Saturday, March 29, 2014

Fiber Color Study, 3

This week I finished dressing my school loom for a new color study in wool.  Measuring the warp and dressing the loom are the most time-consuming parts of this process (and tedious to me).  However, once the weaving process begins, this is fascinating.

The warp ends through the heddles and ready to tie off and begin the weaving process

This piece is to see how neutral colors will affect primary colors through the weft, with some bright primary color thrown into the warp for design.  The piece will be wefted, or woven with yellow, blue, black, red and maybe a raspberry color just for kicks.  As the colors weave with the brown and grey colored yarns, I'm hoping they'll appear warmer in the brown and cooler in the grey.  I'm new to fiber color properties, so this is a big experiment.    

The front of the loom, ready to be tied off onto the bar you see in the foreground of this photo

I am pretty anxious for the semester to end so we can start building the Navajo loom.  This is addictive.  

Friday, March 28, 2014

Faber-Castell Pitt Brush Markers

This week I ordered a few Faber-Castell brush markers to try out for fun.  I love the look of work with visible strokes in it and thought these would be fun to carry around in my purse for those times that a spare 15 minutes and the opportunity to sketch something fun comes up.

Today there was finally time to play around with them a little bit, so I played around with them in my 7.5 x 7.5 sketchbook by Moleskine.  Twenty minutes later, I have a drawing that gives me local color reference, and a fun painting idea.

These pens are water based, so there's no odor and waterproof when dry.  They blend well and the colors are intense enough to stand on their own, but not so intense that they can't be layered.  I can see more fun like this in my future.  And probably more pens, too..

Thursday, March 20, 2014

Fun Swap

I took a painting class a couple of semesters ago and painted this:

Chamisa, Oil on primed board

The teacher of the class, Judith Meyer, painted this:

I Bought Matisse Some Flowers, Acrylic on paper

We traded them this week, so I am now the owner of this happy painting you see above.  I love it!  If you'd like to see more of Judith's work, you can find it here:  


Monday, March 17, 2014

Hubbell Trading Post and Navajo Looms

Recently, my husband and I drove to Ganado, AZ for a visit to one of our favorite spots, The Hubbell Trading Post.  Not only is this beautifully managed by the National Parks Service and a cool place in the world, it's still an operating trading post where the artisans trade their work for cash or goods.  This place has been active and going since 1876.

Hubbell Trading Post, front door

As soon as you walk in the door of the trading post the squeaky, handmade door and the creaking wood floor greet you.  When your eyes adjust to the interior lighting, you are surrounded by shelves of goods, things for tourists to buy and a high ceiling hanging with "stuff."  Stuff, everywhere you look, and it is wonderful to behold.  In one glass cabinet is a cheap toy watch with a cigarette lighter in its face that was very tempting, laid right next to silver and turquoise rings!  Off to the right is the jewelry and basket room with the rug room opening out of it.  This is where the real bounty is kept.
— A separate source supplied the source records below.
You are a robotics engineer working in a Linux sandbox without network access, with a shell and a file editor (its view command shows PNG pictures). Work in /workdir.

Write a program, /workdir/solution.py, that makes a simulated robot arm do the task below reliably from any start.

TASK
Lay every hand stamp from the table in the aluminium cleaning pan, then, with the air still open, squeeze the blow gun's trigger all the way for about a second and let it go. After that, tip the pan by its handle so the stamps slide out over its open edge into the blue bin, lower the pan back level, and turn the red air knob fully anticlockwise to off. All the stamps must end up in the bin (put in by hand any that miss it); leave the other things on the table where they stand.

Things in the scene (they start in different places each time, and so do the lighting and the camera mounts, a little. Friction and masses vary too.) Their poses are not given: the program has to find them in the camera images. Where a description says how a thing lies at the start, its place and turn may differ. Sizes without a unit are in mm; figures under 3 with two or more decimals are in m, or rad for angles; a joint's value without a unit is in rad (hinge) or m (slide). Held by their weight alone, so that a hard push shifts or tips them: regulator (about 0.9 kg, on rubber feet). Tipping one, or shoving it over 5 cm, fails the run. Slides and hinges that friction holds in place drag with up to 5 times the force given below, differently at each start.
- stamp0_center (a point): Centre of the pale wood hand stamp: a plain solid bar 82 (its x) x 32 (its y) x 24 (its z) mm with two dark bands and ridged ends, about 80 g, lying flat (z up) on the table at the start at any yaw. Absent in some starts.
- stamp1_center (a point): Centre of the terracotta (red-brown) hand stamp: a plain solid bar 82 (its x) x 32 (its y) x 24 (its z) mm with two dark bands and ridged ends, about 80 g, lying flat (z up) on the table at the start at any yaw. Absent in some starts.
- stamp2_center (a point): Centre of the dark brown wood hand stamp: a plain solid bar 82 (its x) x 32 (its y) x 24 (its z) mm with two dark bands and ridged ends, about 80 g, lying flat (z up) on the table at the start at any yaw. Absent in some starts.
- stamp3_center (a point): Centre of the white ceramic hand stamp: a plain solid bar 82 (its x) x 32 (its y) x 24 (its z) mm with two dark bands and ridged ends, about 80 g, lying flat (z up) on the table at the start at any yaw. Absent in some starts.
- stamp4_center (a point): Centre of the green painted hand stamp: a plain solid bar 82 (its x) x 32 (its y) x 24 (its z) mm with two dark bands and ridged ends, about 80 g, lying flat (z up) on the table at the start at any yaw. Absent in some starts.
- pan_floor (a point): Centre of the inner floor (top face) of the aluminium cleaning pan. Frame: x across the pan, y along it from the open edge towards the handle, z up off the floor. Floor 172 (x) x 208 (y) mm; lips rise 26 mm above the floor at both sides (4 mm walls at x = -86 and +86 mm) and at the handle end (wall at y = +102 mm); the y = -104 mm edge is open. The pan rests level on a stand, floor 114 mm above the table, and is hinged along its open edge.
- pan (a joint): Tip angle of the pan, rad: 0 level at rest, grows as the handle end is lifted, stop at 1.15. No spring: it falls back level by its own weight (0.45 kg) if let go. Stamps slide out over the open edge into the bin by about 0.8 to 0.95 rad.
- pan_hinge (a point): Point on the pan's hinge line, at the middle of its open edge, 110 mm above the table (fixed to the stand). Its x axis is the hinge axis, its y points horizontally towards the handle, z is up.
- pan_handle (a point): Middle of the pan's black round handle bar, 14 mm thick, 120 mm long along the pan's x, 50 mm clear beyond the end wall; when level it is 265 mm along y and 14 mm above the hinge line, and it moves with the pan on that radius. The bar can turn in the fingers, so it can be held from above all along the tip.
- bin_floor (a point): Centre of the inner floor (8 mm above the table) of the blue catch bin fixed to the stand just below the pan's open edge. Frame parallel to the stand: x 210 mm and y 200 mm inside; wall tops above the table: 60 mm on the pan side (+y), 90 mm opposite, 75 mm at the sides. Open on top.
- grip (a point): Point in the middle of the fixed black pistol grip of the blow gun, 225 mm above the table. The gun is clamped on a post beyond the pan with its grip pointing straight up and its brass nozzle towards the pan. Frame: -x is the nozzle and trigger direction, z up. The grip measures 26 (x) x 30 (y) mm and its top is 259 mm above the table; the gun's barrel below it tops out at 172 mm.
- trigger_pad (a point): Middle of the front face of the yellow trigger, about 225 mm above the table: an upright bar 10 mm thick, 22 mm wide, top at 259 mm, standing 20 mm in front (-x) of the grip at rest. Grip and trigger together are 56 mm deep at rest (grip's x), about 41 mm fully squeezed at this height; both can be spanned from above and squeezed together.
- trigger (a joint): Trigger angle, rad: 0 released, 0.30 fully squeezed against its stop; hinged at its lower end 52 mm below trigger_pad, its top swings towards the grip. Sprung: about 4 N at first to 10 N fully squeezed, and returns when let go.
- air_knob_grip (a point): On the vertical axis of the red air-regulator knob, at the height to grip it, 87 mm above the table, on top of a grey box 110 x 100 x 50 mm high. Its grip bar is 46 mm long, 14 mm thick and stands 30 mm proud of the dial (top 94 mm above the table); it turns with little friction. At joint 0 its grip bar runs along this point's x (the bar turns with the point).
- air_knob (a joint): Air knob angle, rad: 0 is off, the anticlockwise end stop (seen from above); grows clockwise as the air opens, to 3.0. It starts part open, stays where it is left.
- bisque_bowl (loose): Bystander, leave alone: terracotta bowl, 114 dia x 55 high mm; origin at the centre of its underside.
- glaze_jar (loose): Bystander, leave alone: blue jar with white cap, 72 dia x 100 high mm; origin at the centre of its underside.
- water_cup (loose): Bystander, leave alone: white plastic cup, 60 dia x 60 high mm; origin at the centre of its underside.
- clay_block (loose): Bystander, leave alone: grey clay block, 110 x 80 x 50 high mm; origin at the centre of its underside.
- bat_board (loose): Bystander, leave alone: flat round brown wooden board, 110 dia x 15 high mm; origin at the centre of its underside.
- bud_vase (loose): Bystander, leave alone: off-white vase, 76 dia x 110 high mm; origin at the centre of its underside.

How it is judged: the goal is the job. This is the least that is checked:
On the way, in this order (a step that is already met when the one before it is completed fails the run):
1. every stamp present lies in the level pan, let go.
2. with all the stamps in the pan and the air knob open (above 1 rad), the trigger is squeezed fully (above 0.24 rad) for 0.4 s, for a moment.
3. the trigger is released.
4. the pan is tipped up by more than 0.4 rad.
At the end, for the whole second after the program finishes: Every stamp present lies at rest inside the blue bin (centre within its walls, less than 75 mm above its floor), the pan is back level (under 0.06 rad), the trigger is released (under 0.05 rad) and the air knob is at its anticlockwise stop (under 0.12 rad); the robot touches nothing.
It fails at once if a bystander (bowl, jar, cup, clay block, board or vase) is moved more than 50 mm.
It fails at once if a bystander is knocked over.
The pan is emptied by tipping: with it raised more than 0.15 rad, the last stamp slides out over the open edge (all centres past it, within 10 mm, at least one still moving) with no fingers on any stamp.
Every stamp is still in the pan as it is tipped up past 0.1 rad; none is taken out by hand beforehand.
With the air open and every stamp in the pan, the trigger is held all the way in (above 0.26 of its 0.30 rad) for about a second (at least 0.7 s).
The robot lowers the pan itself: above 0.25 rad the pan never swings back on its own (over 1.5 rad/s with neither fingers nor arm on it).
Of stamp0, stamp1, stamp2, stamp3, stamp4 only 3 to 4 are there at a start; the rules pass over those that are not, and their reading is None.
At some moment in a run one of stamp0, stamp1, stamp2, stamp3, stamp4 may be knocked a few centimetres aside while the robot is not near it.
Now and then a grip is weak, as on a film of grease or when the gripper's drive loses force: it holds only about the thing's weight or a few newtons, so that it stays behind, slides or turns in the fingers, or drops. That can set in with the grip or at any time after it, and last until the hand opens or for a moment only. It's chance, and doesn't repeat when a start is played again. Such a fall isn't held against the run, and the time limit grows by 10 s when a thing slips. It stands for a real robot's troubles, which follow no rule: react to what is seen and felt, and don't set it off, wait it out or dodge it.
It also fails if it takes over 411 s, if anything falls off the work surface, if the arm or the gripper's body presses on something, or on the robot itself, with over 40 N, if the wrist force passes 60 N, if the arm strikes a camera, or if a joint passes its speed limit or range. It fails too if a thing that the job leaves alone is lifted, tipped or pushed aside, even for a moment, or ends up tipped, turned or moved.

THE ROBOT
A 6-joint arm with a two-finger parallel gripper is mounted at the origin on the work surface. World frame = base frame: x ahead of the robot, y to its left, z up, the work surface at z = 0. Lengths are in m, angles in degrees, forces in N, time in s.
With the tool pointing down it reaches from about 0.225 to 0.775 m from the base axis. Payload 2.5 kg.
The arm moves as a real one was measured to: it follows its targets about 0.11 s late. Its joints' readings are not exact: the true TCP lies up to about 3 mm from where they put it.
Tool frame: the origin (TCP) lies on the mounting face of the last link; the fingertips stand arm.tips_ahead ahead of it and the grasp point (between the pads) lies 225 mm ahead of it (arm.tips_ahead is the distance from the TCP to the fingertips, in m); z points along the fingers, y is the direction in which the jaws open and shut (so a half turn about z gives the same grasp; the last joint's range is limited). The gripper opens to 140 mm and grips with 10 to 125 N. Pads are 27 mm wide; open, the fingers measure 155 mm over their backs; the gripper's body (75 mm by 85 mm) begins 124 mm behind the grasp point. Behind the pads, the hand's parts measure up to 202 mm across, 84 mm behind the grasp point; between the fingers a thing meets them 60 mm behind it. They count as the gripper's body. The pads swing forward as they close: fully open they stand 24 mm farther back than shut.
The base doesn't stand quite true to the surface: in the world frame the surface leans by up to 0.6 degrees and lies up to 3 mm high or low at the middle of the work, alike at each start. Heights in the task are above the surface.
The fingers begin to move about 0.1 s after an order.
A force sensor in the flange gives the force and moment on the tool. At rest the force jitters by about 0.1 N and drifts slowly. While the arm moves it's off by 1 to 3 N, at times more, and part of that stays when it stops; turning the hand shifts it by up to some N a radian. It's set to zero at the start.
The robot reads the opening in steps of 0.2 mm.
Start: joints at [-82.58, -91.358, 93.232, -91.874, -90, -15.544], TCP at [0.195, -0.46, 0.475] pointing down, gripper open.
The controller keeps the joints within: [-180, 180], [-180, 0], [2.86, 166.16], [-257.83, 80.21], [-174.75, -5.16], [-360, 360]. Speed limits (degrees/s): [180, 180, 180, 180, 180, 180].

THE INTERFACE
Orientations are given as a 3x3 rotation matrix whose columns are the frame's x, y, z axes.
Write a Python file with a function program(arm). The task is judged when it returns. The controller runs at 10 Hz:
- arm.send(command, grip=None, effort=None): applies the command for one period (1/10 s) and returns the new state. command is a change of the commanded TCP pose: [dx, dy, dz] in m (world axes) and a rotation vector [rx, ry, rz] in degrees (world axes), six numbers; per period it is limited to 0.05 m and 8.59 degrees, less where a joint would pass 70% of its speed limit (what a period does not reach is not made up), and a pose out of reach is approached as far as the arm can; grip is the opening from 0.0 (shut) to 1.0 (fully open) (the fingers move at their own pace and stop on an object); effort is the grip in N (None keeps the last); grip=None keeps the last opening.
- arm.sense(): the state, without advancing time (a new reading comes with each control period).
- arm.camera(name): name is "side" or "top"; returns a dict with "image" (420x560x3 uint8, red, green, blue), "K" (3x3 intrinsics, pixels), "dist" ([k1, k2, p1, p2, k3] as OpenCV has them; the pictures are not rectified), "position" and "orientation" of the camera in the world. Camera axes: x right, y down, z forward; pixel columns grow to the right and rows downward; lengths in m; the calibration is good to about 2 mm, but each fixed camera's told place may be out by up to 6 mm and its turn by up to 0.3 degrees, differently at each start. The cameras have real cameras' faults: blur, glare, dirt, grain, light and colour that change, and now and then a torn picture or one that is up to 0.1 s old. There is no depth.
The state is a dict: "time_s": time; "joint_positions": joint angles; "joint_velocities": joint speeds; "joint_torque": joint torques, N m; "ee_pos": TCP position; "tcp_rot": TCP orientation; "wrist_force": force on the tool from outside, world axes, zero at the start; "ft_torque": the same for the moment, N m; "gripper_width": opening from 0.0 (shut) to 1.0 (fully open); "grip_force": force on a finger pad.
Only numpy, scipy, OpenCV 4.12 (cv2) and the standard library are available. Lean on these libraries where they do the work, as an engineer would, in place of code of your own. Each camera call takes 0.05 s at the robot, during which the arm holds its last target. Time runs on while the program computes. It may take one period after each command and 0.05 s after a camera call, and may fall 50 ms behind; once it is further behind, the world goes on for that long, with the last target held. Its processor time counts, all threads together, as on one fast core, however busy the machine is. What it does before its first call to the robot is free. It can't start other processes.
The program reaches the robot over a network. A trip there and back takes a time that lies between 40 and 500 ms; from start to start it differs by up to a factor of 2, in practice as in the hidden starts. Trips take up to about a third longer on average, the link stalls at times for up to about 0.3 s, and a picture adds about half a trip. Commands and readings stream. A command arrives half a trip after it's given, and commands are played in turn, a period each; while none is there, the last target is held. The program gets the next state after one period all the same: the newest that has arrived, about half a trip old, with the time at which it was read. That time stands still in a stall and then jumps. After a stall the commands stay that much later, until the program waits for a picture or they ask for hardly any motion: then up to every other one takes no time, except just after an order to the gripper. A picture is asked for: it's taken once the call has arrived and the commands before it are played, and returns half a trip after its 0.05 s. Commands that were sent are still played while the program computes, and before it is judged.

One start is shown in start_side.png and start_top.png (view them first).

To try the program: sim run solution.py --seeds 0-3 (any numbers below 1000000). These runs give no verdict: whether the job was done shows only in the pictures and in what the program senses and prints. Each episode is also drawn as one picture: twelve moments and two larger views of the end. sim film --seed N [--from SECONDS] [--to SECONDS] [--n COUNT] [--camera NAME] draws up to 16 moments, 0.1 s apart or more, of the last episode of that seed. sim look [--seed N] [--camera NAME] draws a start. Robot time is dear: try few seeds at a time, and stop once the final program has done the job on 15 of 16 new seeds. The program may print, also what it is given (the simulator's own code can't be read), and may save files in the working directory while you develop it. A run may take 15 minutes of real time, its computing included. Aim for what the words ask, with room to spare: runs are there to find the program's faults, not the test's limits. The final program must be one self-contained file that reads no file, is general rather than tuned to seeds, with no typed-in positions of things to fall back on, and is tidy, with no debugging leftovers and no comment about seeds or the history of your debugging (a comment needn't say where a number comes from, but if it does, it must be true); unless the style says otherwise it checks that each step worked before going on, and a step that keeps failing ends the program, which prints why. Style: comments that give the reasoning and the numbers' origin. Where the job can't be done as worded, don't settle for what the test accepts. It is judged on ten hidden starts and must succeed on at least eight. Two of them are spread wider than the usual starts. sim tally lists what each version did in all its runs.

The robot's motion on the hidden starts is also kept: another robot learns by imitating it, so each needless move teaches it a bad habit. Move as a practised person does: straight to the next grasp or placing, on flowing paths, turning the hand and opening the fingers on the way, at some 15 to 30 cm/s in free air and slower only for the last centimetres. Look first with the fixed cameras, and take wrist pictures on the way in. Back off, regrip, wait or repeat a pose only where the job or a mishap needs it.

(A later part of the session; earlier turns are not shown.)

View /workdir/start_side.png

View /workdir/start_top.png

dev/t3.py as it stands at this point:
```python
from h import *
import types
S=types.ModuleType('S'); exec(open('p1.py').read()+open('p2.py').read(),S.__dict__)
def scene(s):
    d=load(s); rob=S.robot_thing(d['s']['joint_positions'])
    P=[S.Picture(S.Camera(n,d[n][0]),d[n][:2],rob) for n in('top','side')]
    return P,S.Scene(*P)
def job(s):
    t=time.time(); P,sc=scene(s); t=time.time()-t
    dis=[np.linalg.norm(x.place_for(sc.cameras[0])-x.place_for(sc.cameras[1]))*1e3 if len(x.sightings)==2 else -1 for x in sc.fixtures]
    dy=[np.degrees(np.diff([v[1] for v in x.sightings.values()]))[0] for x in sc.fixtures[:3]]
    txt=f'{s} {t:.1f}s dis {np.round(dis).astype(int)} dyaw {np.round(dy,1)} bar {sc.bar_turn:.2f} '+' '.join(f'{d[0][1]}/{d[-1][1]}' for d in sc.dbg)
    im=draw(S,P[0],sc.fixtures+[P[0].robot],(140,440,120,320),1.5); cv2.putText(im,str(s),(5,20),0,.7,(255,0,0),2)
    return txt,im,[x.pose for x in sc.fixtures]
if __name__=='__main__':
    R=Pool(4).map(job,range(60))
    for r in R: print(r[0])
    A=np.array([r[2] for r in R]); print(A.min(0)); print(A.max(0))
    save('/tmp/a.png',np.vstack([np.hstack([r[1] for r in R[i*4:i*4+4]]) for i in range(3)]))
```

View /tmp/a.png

There are hours and hours to be spent in just the looking.  This place is a veritable treasure cave.

Barn, complete with the old wagons and tack and two fat, friendly horses

We came here to look at the edges of the Navajo rugs to help me understand how the mechanics of the weaving process works so beautifully in their weavings.  We were also looking for an actual loom to look over to see how it's constructed. I am used to working on a four harness loom, and learning this kind of weaving will be a bit different, but I can hardly wait to figure it out!  Tom will help me build a loom as soon as my semester ends and I already have designs dancing in my mind.  I seem to be possessed by the whole project and waiting till May seems a bit harsh.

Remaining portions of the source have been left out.